The Difference Between Charcuterie And Mezze
This weekend, when you set out an elegantly arranged snack tray for your friends, should you call it a "charcuterie board" or a "mezze platter"? The short answer: If your smorgasbord focuses on cured meats and sliced cheeses, it's closer to a charcuterie. If your components are dips and small portions of appetizer foods that needed preparation, it resembles a mezze platter.
The longer answer? It's a lot more complicated than that because the spike in appetizer-board popularity has people taking liberties with the samplers they lay out and the labels they give their concoctions. Of course, that's fun and fine. However, if you are looking to elevate your cocktail-hour conversation with cultural and historical snack-tray gravitas, here are the incidentals that will keep your mezze appropriately stemming from the former Ottoman Empire and your charcuterie correctly mimicking the French "charcutiers" who bumped up leftover meats from scraps to the cured nibbles we love.
To begin, we rule out other snack trays of significance, like tapas platters (we're not talking about these) or antipasti (that's plural — "antipasto" is singular), or even, simply, hors d'oeuvres (trust me, everything has its own story to tell). Nailing a perfect charcuterie board vs. mezze platter is its own win for the weekend.
Each starts with a particular food focus. Charcuterie boards were historically all about the cured meat, Nicole Andrews, charcuterie curator for The Rustic Board, told Mashed, while mezze elements tend to be cooked and include dips. Let's drill down from there.
Charcuterie boards – origin, elements & what to tell your friends about your board's authenticity
Although cheese goes back centuries (maybe to 1200 B.C. — allegedly a feta-esque substance was found in an Egyptian tomb) and Romans preserved meat using salt in the first century, the innovation of the charcuterie boards like we see today belongs to the French. The word itself, derived from the French "chair cuit" means (brace yourself) "cooked flesh." According to Andrews, charcuterie was a means of minimizing any discarded bits of the animal. "Over time, cheese has joined the party. Charcuterie boards today will often include both."
To keep your charcuterie authentic by World Charcuterie Award standards, your meats should be pork products. Original charcutiers from 15th century France were shops that had the permits required to cure bacon, ham, sausage — everything from pork. As for cheese choices, Andrews said she focuses on a balance of great textures and flavors, like pairing a "bloomy rind such as a Brie, a semi-hard like Manchego and a harder crumbly aged cheddar." To go particularly French, she sticks with a creamy D'Affinois Brie, Etorki, and Comte.

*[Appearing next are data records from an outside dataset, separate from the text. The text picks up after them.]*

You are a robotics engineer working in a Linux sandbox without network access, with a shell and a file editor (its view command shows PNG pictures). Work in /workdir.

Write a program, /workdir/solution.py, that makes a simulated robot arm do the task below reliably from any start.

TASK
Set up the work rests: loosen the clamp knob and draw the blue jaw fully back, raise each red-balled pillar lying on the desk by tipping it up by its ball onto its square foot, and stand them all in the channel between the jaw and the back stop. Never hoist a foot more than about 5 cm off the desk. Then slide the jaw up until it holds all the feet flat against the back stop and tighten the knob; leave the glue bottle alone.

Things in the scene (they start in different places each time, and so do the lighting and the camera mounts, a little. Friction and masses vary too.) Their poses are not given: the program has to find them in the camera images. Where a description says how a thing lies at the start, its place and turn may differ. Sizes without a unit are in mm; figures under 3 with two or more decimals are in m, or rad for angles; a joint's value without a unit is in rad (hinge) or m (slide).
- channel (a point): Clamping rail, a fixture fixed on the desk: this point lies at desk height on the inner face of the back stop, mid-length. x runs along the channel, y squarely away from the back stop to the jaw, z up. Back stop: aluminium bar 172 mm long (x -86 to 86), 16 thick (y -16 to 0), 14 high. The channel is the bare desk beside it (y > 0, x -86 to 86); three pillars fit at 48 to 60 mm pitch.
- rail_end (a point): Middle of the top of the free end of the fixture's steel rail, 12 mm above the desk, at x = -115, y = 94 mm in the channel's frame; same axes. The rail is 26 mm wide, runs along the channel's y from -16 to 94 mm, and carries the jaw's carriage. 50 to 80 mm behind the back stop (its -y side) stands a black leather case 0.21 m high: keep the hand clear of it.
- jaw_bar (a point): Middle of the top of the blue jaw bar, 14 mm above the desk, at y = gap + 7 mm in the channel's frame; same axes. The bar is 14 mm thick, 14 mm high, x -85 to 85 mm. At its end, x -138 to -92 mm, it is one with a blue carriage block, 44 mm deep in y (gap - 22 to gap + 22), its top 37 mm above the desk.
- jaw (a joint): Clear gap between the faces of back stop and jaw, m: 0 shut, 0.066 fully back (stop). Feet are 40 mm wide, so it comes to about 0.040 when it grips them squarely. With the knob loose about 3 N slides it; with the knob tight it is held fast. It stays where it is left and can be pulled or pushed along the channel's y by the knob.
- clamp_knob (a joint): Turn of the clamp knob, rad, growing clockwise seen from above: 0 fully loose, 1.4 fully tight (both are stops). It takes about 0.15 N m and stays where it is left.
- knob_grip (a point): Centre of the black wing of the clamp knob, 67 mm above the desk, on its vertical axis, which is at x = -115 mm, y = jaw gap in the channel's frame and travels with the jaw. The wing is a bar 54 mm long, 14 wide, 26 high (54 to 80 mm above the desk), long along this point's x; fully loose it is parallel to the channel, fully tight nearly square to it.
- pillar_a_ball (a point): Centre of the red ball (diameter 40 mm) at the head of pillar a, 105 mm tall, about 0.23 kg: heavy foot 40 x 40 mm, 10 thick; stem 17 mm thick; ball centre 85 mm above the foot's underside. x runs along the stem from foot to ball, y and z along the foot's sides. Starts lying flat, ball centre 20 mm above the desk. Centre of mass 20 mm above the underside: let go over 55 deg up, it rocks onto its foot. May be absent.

Personal chef turned food blogger Molly Madigan told Mashed that she recommends a Roquefort for her charcuterie boards. If you're thinking of including a goat cheese in your spread, Madigan loves "a round goat cheese with a thin edible rind and a center just the tiniest bit runny." That, plus a modern addition of fruits, olives, and nuts makes charcuterie-board perfection.
Mezze platter – origin, elements & what to tell your friends about your platter's authenticity
You say "mezze"? Mezeh Mediterranean Grill says "mezeh," "maza," "meze," and "mazze." Why? The word "mezze" is likely an amalgamation of the various regions of the former Ottoman Empire, which stretches from the Balkans to Greece to other borders of the Mediterranean Sea. The word may have come from the Persian word "mez;" the Turkish word "meze," which means "snack;" the Arabic "mazmiz;" or from the Assyrian "mez."
With that as an opener, you know nailing down the authentic elements of this cuisine tradition will be tough. "A mezze platter typically consists of a bunch of small plates of prepared foods, like humus or salads," wrote Madigan, and those elements vary by region. Ina Garten's Greek mezze, for example, includes marinated herb feta, red peppers, and humus while a more Lebanese mezza has baba ghanoush with tahini dip.
A mezze platter often includes a mix of warm and cold items, from roasted eggplant to pickled artichokes and cucumber slices to a centerpiece salad, like tabouli. According to Suzy Karadsheh of The Mediterranean Dish, you'll want to keep your mezze platter unpretentious. The point is meaningful sharing, lingering, laughing, and bonding over food elements that invite you into a cultural experience that carries on historically rich hospitality and conviviality. Her feelings about a mezze platter in two words? "Intimate" and "plentiful." A most wonderful set of words to kick off a weekend with friends.